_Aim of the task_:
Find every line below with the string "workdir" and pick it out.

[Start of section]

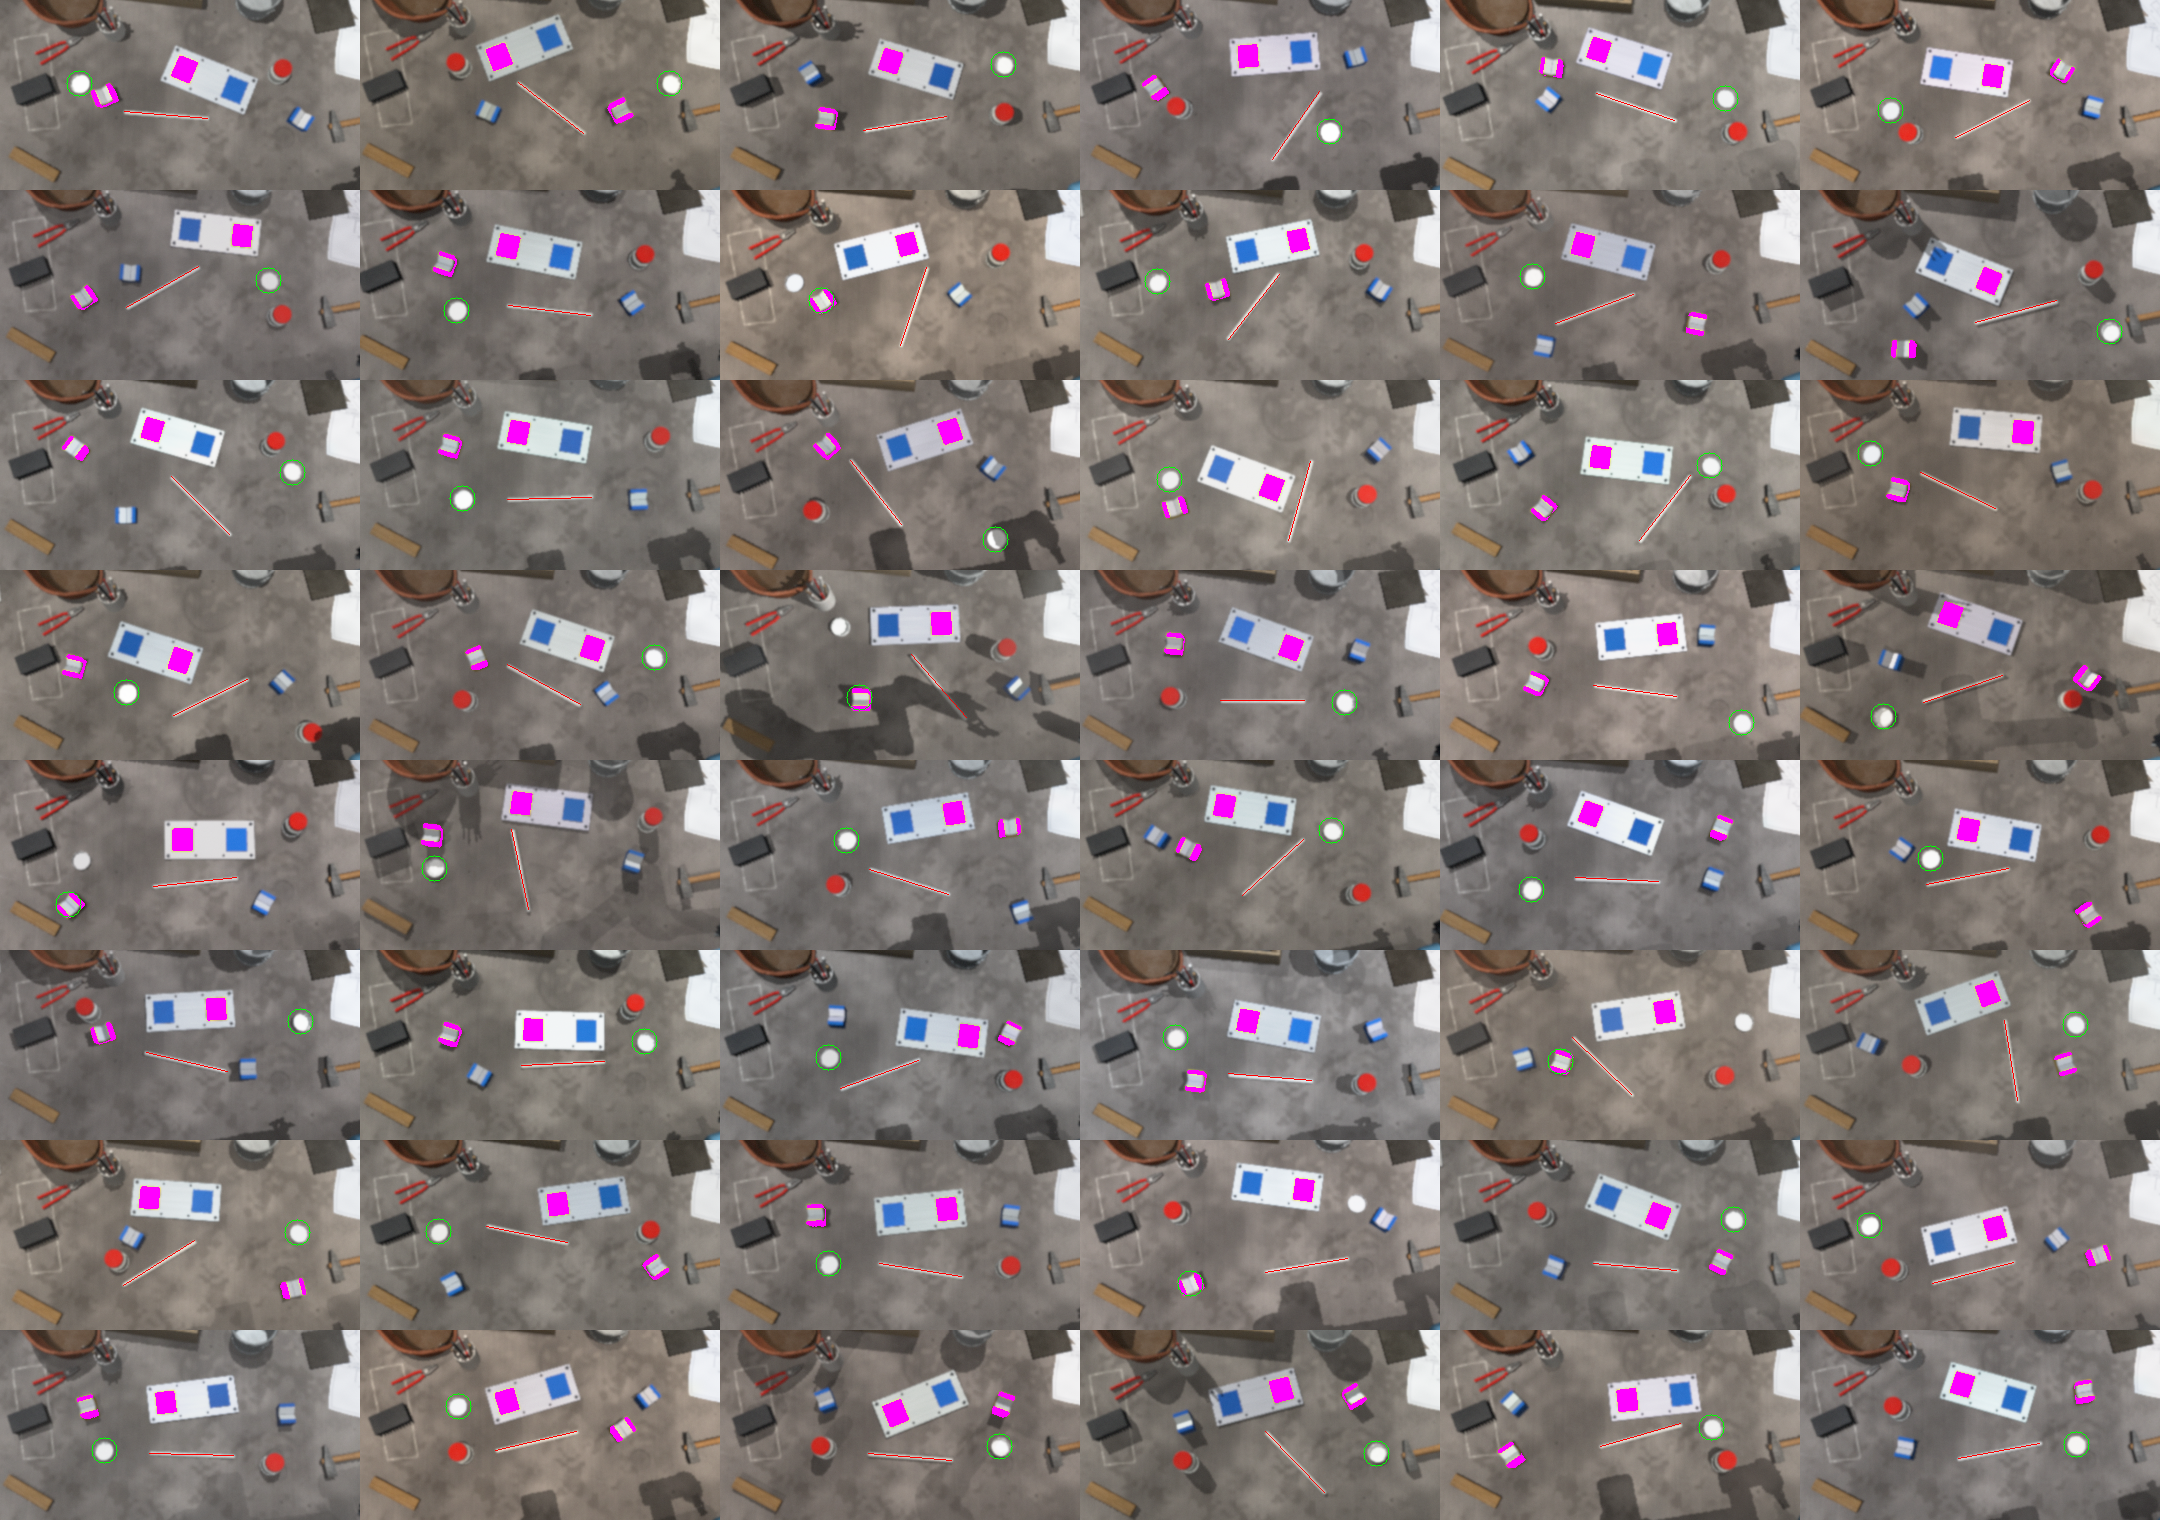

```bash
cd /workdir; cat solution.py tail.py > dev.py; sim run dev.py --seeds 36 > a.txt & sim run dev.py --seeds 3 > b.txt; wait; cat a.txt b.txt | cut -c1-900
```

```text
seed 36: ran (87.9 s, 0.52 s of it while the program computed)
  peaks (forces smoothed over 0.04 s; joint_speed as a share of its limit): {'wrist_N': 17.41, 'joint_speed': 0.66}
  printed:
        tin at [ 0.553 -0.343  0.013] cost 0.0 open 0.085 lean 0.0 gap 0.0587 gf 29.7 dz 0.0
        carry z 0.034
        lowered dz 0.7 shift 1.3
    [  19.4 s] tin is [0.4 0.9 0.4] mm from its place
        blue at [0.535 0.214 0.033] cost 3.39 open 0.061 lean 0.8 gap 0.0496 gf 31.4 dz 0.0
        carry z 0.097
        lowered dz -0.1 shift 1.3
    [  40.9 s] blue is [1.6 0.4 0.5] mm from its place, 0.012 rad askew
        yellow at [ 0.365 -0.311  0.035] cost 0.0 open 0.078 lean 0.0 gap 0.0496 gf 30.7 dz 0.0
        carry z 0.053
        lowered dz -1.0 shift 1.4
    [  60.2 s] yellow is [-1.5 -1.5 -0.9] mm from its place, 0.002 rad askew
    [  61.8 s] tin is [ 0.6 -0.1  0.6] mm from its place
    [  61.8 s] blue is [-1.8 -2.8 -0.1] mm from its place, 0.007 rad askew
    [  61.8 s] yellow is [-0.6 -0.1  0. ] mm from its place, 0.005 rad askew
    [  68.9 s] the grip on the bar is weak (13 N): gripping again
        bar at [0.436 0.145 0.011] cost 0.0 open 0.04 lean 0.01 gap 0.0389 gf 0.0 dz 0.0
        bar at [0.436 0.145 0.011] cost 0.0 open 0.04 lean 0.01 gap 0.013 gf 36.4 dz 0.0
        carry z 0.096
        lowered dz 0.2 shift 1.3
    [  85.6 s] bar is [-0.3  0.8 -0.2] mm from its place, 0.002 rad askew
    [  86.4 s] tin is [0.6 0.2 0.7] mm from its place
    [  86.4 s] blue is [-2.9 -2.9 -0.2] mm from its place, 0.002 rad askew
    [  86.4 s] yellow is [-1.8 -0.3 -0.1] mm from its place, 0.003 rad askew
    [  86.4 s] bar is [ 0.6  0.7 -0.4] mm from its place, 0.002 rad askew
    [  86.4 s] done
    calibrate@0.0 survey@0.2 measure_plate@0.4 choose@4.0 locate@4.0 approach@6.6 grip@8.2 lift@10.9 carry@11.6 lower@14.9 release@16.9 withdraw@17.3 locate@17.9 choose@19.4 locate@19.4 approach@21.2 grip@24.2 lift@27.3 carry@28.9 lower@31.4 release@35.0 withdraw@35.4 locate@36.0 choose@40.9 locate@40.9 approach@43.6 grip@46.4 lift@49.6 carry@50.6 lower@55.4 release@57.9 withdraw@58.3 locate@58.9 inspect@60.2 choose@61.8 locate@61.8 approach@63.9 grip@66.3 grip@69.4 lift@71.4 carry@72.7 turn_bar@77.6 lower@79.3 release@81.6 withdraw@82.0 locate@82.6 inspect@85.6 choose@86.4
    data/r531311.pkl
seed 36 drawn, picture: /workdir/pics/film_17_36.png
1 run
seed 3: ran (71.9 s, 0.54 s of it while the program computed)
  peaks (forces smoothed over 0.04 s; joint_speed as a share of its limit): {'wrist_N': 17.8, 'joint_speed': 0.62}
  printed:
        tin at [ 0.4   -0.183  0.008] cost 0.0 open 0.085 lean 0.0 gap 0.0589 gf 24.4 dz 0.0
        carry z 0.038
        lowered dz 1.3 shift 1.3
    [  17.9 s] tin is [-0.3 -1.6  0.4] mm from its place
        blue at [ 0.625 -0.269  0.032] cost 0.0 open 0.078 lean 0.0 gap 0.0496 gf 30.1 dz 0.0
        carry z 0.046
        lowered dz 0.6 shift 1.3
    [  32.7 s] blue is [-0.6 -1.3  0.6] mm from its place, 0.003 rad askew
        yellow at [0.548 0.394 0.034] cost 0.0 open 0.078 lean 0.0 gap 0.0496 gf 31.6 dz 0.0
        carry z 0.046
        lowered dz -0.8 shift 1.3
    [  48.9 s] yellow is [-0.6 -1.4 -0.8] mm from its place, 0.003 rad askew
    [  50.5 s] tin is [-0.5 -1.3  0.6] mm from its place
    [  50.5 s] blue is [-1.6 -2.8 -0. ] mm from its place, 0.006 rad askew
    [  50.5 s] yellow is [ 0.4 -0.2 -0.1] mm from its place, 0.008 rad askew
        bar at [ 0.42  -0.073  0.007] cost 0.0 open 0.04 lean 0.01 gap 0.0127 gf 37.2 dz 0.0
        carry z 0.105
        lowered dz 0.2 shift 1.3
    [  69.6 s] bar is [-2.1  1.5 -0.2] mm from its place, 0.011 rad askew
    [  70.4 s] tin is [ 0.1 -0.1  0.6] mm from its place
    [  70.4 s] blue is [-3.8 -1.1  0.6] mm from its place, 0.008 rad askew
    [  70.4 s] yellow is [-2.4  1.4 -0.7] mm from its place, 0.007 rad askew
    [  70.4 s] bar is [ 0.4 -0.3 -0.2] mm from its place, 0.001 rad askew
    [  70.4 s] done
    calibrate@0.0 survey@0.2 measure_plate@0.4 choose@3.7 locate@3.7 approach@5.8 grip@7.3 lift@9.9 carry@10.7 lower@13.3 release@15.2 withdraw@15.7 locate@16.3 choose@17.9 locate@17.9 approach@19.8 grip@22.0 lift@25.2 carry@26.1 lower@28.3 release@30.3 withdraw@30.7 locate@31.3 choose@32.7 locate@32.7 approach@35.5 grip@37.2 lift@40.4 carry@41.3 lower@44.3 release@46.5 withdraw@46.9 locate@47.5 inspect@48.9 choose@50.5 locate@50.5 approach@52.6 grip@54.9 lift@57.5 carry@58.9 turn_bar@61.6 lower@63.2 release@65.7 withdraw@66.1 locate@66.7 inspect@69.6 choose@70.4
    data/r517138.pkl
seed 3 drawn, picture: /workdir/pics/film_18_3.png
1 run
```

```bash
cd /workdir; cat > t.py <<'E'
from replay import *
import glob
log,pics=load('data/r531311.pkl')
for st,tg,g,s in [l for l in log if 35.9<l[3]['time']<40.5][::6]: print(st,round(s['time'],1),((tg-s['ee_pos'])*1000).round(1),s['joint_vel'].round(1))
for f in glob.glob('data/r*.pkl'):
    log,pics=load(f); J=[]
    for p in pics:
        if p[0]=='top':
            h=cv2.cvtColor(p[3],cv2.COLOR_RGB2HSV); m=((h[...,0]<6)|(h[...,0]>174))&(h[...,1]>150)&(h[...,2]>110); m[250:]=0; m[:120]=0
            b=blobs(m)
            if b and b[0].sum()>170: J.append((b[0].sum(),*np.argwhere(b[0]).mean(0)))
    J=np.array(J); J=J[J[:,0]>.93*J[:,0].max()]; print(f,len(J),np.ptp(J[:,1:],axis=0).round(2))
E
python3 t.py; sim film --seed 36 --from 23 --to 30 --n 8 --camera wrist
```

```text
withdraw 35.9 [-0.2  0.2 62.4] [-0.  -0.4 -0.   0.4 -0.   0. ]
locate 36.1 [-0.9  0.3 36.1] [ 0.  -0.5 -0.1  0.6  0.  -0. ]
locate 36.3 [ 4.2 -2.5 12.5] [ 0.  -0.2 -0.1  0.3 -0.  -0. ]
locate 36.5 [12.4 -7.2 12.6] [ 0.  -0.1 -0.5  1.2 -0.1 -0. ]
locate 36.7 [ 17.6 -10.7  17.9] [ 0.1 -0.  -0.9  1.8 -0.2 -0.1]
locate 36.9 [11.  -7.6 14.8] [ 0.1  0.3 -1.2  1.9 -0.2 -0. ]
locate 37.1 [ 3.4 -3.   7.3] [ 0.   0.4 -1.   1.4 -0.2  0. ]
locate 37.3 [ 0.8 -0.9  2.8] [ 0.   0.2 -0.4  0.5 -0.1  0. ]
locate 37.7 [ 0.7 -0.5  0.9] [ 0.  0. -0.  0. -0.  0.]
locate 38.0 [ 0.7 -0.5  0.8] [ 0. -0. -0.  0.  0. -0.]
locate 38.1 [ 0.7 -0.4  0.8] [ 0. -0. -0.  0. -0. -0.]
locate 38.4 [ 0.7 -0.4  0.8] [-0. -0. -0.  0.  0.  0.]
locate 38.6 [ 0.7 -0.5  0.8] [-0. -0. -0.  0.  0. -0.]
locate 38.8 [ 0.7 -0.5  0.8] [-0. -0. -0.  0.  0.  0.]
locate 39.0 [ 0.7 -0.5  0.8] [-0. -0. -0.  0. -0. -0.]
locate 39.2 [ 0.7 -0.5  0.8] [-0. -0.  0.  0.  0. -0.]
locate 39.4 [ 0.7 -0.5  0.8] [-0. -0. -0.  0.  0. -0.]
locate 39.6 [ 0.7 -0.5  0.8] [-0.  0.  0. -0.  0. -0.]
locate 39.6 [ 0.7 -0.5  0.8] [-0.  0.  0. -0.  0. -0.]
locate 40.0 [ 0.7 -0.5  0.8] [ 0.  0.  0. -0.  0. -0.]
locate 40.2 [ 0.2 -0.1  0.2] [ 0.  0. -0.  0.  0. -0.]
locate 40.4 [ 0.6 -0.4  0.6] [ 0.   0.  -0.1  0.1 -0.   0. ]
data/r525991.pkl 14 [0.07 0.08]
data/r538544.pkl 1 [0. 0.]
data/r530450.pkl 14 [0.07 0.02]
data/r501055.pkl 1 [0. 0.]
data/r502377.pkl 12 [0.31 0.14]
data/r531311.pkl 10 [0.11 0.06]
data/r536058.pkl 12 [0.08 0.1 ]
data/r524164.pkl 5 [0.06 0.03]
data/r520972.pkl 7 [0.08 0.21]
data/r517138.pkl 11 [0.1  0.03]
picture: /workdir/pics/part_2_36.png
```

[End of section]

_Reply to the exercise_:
cd /workdir; cat solution.py tail.py > dev.py; sim run dev.py --seeds 36 > a.txt & sim run dev.py --seeds 3 > b.txt; wait; cat a.txt b.txt | cut -c1-900
seed 36 drawn, picture: /workdir/pics/film_17_36.png
seed 3 drawn, picture: /workdir/pics/film_18_3.png
cd /workdir; cat > t.py <<'E'
picture: /workdir/pics/part_2_36.png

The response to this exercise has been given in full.